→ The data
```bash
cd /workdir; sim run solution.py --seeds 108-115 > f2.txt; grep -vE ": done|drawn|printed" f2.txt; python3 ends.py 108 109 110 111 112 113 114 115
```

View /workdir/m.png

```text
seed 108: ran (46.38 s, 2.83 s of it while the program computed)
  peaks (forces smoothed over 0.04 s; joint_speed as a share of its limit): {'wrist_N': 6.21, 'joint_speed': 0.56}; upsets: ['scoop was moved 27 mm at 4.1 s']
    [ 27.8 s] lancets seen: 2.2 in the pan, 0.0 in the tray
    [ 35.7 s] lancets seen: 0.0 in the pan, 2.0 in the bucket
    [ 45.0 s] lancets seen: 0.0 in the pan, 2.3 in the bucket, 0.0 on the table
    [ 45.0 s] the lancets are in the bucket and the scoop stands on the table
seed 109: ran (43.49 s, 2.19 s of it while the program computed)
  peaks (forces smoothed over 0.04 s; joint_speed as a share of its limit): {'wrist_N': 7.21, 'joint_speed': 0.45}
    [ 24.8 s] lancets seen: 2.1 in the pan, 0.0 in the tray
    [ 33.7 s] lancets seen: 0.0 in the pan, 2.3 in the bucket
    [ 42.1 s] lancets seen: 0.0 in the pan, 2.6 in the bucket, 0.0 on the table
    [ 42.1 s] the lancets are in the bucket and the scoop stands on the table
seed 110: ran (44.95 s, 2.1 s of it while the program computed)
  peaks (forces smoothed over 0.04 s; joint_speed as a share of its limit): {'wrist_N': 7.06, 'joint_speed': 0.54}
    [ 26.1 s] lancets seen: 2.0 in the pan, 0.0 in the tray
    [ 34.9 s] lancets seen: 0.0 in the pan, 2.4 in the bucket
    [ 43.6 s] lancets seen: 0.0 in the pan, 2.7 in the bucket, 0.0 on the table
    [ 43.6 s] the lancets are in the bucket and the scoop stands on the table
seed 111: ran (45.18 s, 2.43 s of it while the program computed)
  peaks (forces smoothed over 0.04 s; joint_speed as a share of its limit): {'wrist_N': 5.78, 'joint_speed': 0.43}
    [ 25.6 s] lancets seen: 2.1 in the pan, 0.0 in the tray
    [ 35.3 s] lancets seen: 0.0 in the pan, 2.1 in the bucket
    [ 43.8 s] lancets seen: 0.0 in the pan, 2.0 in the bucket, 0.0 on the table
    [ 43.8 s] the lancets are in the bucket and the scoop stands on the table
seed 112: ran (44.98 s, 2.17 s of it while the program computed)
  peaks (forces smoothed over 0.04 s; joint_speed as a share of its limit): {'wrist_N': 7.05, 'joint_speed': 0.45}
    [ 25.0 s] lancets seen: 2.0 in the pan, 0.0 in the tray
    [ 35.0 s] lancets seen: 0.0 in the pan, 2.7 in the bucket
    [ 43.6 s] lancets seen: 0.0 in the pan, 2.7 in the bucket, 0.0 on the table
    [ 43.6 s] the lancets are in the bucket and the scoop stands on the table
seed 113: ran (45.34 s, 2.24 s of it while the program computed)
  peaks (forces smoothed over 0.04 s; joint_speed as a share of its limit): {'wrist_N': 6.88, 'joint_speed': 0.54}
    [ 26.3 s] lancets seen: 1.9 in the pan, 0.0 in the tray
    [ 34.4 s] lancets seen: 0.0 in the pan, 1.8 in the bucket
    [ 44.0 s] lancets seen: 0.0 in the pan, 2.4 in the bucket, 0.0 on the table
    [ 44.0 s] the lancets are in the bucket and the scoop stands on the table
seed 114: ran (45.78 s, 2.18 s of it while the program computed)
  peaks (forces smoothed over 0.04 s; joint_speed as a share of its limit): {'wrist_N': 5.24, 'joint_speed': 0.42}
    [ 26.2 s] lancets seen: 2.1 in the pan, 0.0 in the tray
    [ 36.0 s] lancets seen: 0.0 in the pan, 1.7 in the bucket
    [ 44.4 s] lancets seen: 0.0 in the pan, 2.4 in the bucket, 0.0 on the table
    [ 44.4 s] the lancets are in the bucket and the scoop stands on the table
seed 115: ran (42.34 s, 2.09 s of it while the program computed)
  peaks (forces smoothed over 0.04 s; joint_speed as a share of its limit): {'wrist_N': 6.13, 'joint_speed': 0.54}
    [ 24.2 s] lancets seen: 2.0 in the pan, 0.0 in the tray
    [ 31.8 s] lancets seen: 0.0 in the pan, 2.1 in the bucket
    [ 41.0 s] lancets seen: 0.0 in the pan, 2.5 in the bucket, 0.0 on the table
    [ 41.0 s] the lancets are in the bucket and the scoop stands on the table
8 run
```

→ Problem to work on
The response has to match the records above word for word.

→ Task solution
```bash
cd /workdir; sim run solution.py --seeds 108-115 > f2.txt; grep -vE ": done|drawn|printed" f2.txt; python3 ends.py 108 109 110 111 112 113 114 115
```

View /workdir/m.png

```text
seed 108: ran (46.38 s, 2.83 s of it while the program computed)
  peaks (forces smoothed over 0.04 s; joint_speed as a share of its limit): {'wrist_N': 6.21, 'joint_speed': 0.56}; upsets: ['scoop was moved 27 mm at 4.1 s']
    [ 27.8 s] lancets seen: 2.2 in the pan, 0.0 in the tray
    [ 35.7 s] lancets seen: 0.0 in the pan, 2.0 in the bucket
    [ 45.0 s] lancets seen: 0.0 in the pan, 2.3 in the bucket, 0.0 on the table
    [ 45.0 s] the lancets are in the bucket and the scoop stands on the table
seed 109: ran (43.49 s, 2.19 s of it while the program computed)
  peaks (forces smoothed over 0.04 s; joint_speed as a share of its limit): {'wrist_N': 7.21, 'joint_speed': 0.45}
    [ 24.8 s] lancets seen: 2.1 in the pan, 0.0 in the tray
    [ 33.7 s] lancets seen: 0.0 in the pan, 2.3 in the bucket
    [ 42.1 s] lancets seen: 0.0 in the pan, 2.6 in the bucket, 0.0 on the table
    [ 42.1 s] the lancets are in the bucket and the scoop stands on the table
seed 110: ran (44.95 s, 2.1 s of it while the program computed)
  peaks (forces smoothed over 0.04 s; joint_speed as a share of its limit): {'wrist_N': 7.06, 'joint_speed': 0.54}
    [ 26.1 s] lancets seen: 2.0 in the pan, 0.0 in the tray
    [ 34.9 s] lancets seen: 0.0 in the pan, 2.4 in the bucket
    [ 43.6 s] lancets seen: 0.0 in the pan, 2.7 in the bucket, 0.0 on the table
    [ 43.6 s] the lancets are in the bucket and the scoop stands on the table
seed 111: ran (45.18 s, 2.43 s of it while the program computed)
  peaks (forces smoothed over 0.04 s; joint_speed as a share of its limit): {'wrist_N': 5.78, 'joint_speed': 0.43}
    [ 25.6 s] lancets seen: 2.1 in the pan, 0.0 in the tray
    [ 35.3 s] lancets seen: 0.0 in the pan, 2.1 in the bucket
    [ 43.8 s] lancets seen: 0.0 in the pan, 2.0 in the bucket, 0.0 on the table
    [ 43.8 s] the lancets are in the bucket and the scoop stands on the table
seed 112: ran (44.98 s, 2.17 s of it while the program computed)
  peaks (forces smoothed over 0.04 s; joint_speed as a share of its limit): {'wrist_N': 7.05, 'joint_speed': 0.45}
    [ 25.0 s] lancets seen: 2.0 in the pan, 0.0 in the tray
    [ 35.0 s] lancets seen: 0.0 in the pan, 2.7 in the bucket
    [ 43.6 s] lancets seen: 0.0 in the pan, 2.7 in the bucket, 0.0 on the table
    [ 43.6 s] the lancets are in the bucket and the scoop stands on the table
seed 113: ran (45.34 s, 2.24 s of it while the program computed)
  peaks (forces smoothed over 0.04 s; joint_speed as a share of its limit): {'wrist_N': 6.88, 'joint_speed': 0.54}
    [ 26.3 s] lancets seen: 1.9 in the pan, 0.0 in the tray
    [ 34.4 s] lancets seen: 0.0 in the pan, 1.8 in the bucket
    [ 44.0 s] lancets seen: 0.0 in the pan, 2.4 in the bucket, 0.0 on the table
    [ 44.0 s] the lancets are in the bucket and the scoop stands on the table
seed 114: ran (45.78 s, 2.18 s of it while the program computed)
  peaks (forces smoothed over 0.04 s; joint_speed as a share of its limit): {'wrist_N': 5.24, 'joint_speed': 0.42}
    [ 26.2 s] lancets seen: 2.1 in the pan, 0.0 in the tray
    [ 36.0 s] lancets seen: 0.0 in the pan, 1.7 in the bucket
    [ 44.4 s] lancets seen: 0.0 in the pan, 2.4 in the bucket, 0.0 on the table
    [ 44.4 s] the lancets are in the bucket and the scoop stands on the table
seed 115: ran (42.34 s, 2.09 s of it while the program computed)
  peaks (forces smoothed over 0.04 s; joint_speed as a share of its limit): {'wrist_N': 6.13, 'joint_speed': 0.54}
    [ 24.2 s] lancets seen: 2.0 in the pan, 0.0 in the tray
    [ 31.8 s] lancets seen: 0.0 in the pan, 2.1 in the bucket
    [ 41.0 s] lancets seen: 0.0 in the pan, 2.5 in the bucket, 0.0 on the table
    [ 41.0 s] the lancets are in the bucket and the scoop stands on the table
8 run
```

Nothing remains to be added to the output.